Every single woman in India and around the globe should stand up for herself and her aspirations as well as her opinions. Even though society's perception cannot be changed yet women can transform how they are recognised, scrutinised, and treated in society. Such changes can only turn into reality if one person broadens his or her frame of mind.

It has rightly been said by Canadian poet and author Rupi Kaur, "What is the greatest lesson a woman should learn? Since day one, she already had everything she needs within herself. It's the world that convinced her that she did not."

In view of the fact that every person must not be coerced to wear something, women's choice to wear should also be respected with dignity.
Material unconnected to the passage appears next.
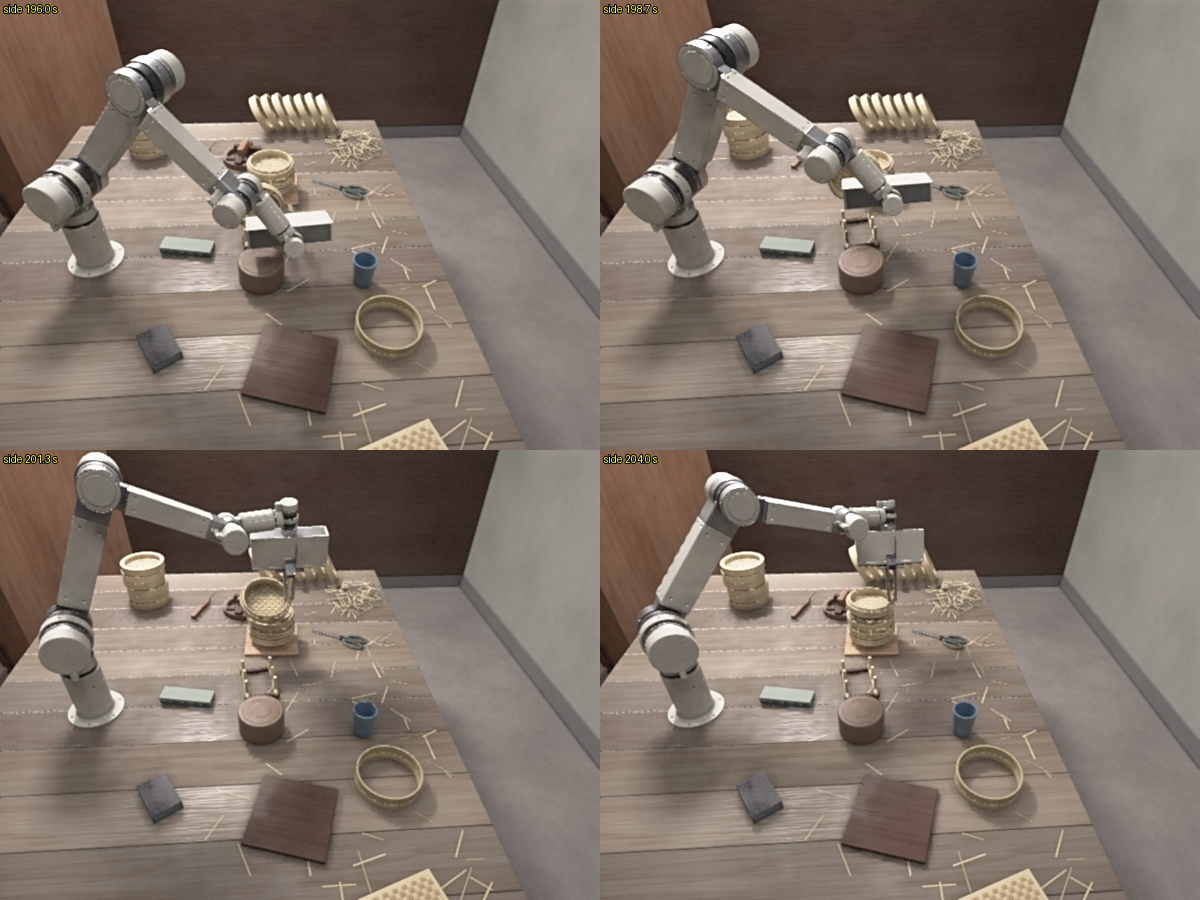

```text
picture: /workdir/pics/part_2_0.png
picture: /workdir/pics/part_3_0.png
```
Women carry the weight of patriarchy in multifarious ways. Women are conditioned to represent themselves, dress, and act to please societal norms. Ultimately, the actual freedom of choice transpires when every woman can handpick attires in whatever way she likes, in the absence of the scrutiny and standards of the public. The day women can select their kind of wardrobe as per their wishes without feeling distressed about discrimination, approval or judgment is the day women would have acquired the freedom of choice entirely for each woman around the world.

Women who have empowered themselves can become the root of others' hope and ambition for transformation and inspiration for people to bloom and accomplish the objectives of equality. In several of India's educated and prosperous families, girls are raised to not possess intelligence, to not guffaw, to not unveil their talents, and are rather taught to only be quiet and pleasing. Girls are encouraged to not become an individual, but be 'girls' filled with feminine traits. Even the Indian Government is now welcoming women comrades in warfare operations in the Indian Army yet a corner of society is still lagging behind.

If a woman decides to abandon her career for her family's sake, it should be respected as her choice. Whether a woman should tie the wedding knot or she would make herself a goal-oriented ambitious woman or even a homemaker, the judgment on all such preferences in her life must be assembled by the woman herself.

Mary Kom, the way she punches gracefully in the boxing ring, and the way Geeta Phogat exhibits those elegant wrestling gestures, not only vocalise for themselves but also speak up for the 'choices' women make for themselves and for an open-minded society. Eventually, it has nothing to do with what community, region, or category one hails from.

Society should uplift every woman by admiring their 'choices'. Women who have signed divorce documents and prefer to raise their child in the greatest possible means as single parents should be appreciated. The woman accepting her salary which does not proffer any justice to her dedication, hard work, and talent should be lauded. The women who quietly and devotedly become a pillar of the men's community should also be rejoiced and honoured.